Multiscale modeling diagram for Olivine.

Background Information

Impact cratering occurs in three stages -- contact and compression, excavation, and modification[1]. The contact and compression stage begins when the projectile makes contact with the surface of the target, which can occur at velocities anywhere between 11.2 and 72.8 km/s on Earth. The projectile pushes target material out of its path as it is slowed by the material's resistance. The target material is strongly compressed creating shockwaves that propagate away from the impact zone at a large fractin of the projectile velocity. Pressures generated during this early stage of impact cratering reach hundreds of GPa's, so both projectile and target materials may mel or vaporize upon unloading, at which point the contact and compression stage concludes and the excavation stage begins. During the excavation stage, the target material unloads, creating a rarefaction wave that begins to move the material, initiating the excavation that opens a crater several times the diameter of the projectile.
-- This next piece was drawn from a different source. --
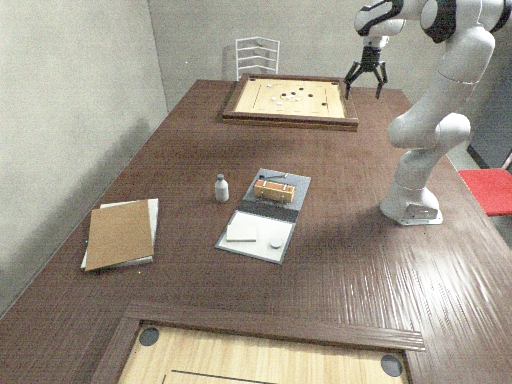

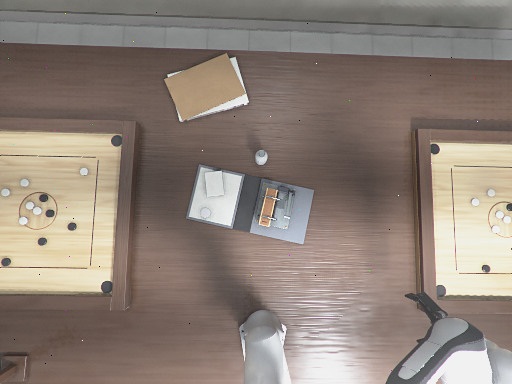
Once the crater has been fully excavated, so begins the modification stage, in which loose debris slides down the crater walls and pools at the bottom.

Atomistics

Atomic scale calculations can be performed to determine the elastic modulus and the dependence of bond mobility on strain rate can be determined.

Microscale

Material in the compressed region will be exposed to very high temperatures, which will cause olivine to become ductile and dislocation density will become the driving force for crack growth as a result of the forces of the impact and subsequent shockwave.

Mesoscale

Material near the region of impact will be subjected to a very rapid compression followed by unloading that causes a phase change in the form of melting and subsequent recrystallization.

Macroscale

Finite element analysis of the model can be performed to analyze the consequences of a meteoric impact such as crater diameter and depth.

References

  1. H.J. Melosh, "Impact Cratering: A Geologic Process", Oxford University Press, New York, NY, 1989.